As an artist in full control of his material von Trier makes a film of narration with flash-backs, some rules of the Dogma alive, some dead (where is the here and now?); but as said before, so what; they are his rules, so he breaks them as he wishes and that’s that. As form it is more built as a game of visions from the European cinema.

The film ends in a few minutes of blowing up the sex obsessed and the virgin and their stories too; whatever part we’ve taken, whatever prickled our senses (to say it in a civilised way) is thrown back to our face; live with it; angels and devils in one.

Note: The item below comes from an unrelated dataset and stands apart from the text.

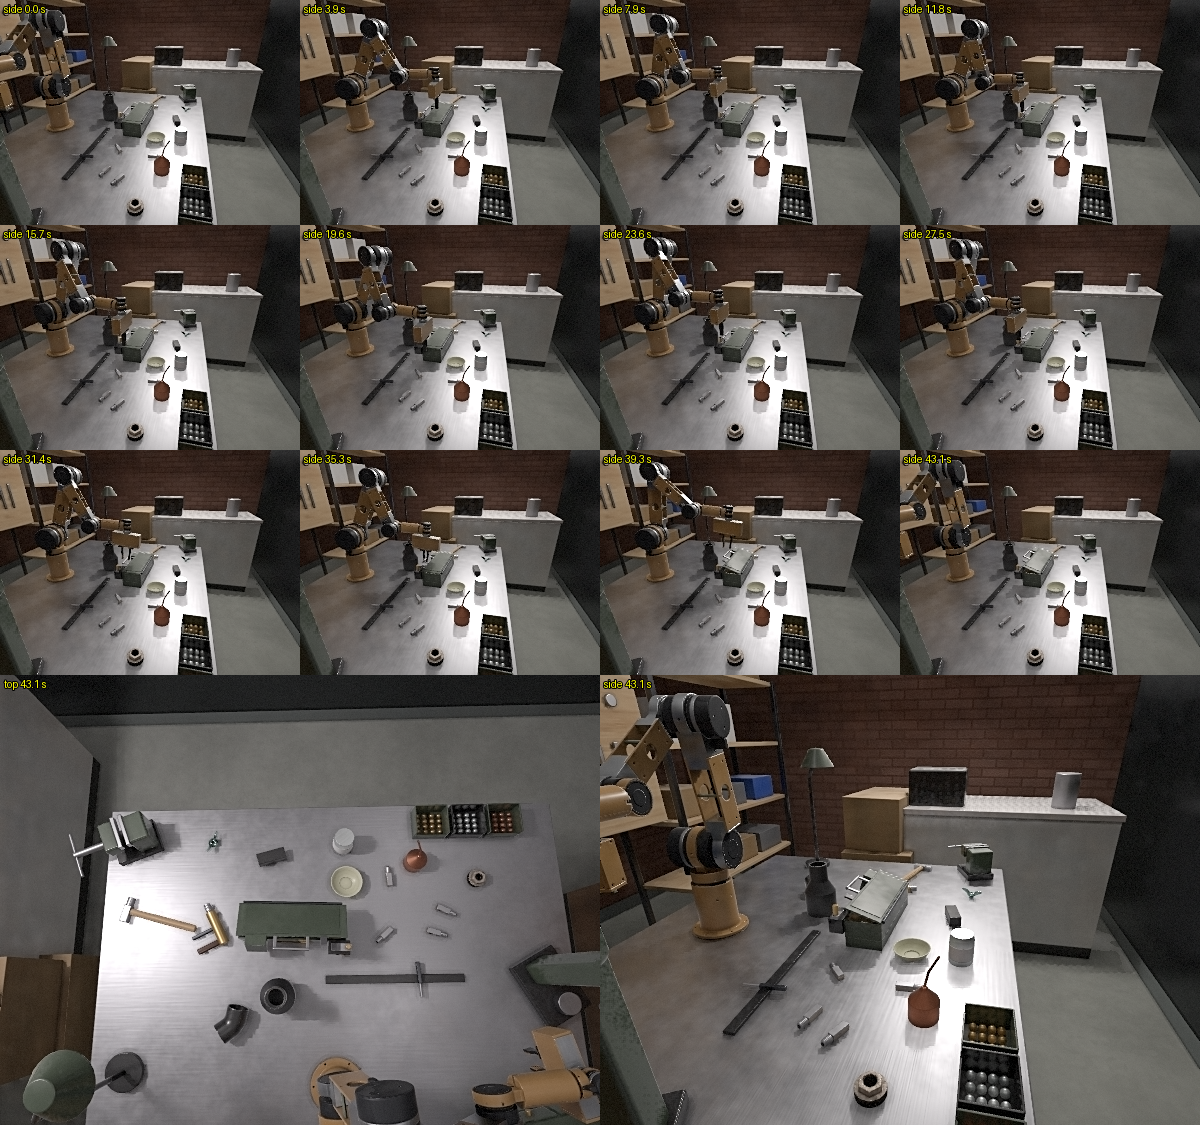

P.S. “The symptomatology of black bile had grown complex: depending on the humour on which it originated, and whether it was too hot, cold, moist or dry, it could produce lethargy or mania, taciturnity or loquacity, workaholism or paralysis, insomnia or stupor and anorexia or gluttony (showing in obesity or emaciation); it could make one a voluptuary or an ascetic. Though elaborate, the symptomatology gave a good accommodation for the ‘bipolar’ dimension of melancholia.”
Excerpt (p.140) from the book “The story of black” by John Harvey, Reaktion Books Ltd, 2013

Day 12 from the series "360 days", ink on paper, 2005-..., S.Kapnissi
Day 12 from the series “360 days”, ink on paper #ink, 2005-…, S.Kapnissi

Melancholia

It felt awkward in the beginning; perfectly aesthetic images and a steady camera. Main rules of Dogma 95 were overuled: “the camera must be hand-held” , “the sound must never be produced apart from the images or vice versa”. The introduction of the movie is a visual equivalent of the music, romantic music, Wagner! I am not fond of music helping out the film on emotional level; it usually feels like a cheat. But in this case you just cannot take your eyes off the screen. The story is said in the introduction; the most elliptical narration that you can have. And then we pass to the known field of the moving camera, unfocused restless shots, following the characters down to their psychological narrowness. Any sense of happiness is destroyed from the beginning so that we have no expectations of a way out. In the two parts of the film we see Justine’s wedding party ending with her submitting to depression. Then we follow Claire’s fears about the “fly-by” of the planet Melancholia. The movie ends with justification of both fears and depression. Justine is shown to be the strongest of the two sisters in the end. I think it is more that being depressed she associates herself better to the reality of destruction. Besides, Claire has a child and cries for him: “Where will Leo grow up?”. The answer is nowhere. This is a non-compromise movie about the end of the world. However, beauty and romanticism are present throughout the film. In fact, it is a purely romantic film about the end which is anyway inevitable. I don’t know if it is a dogma movie; rules have been broken. But “Melancholia” sets its own system and works in it; just like every work of art that is expected to be coherent to its own rules.

Thoughts that arise:
1. We must think above reality to be able to do anything at all.
2. The polished aesthetics have not left intact even the most determined anti-aesthetics movement.
3. Lars von Trier still manages to make a part of the audience leave the cinema half way, so there must be a flaw in his perfectly aesthetic movie.
4. There is still hope for the seekers of the basics.
5. Art is the best absorber of apocalyptic ideas; one more reason for teaching art at schools on the same level of importance as mathematics and language.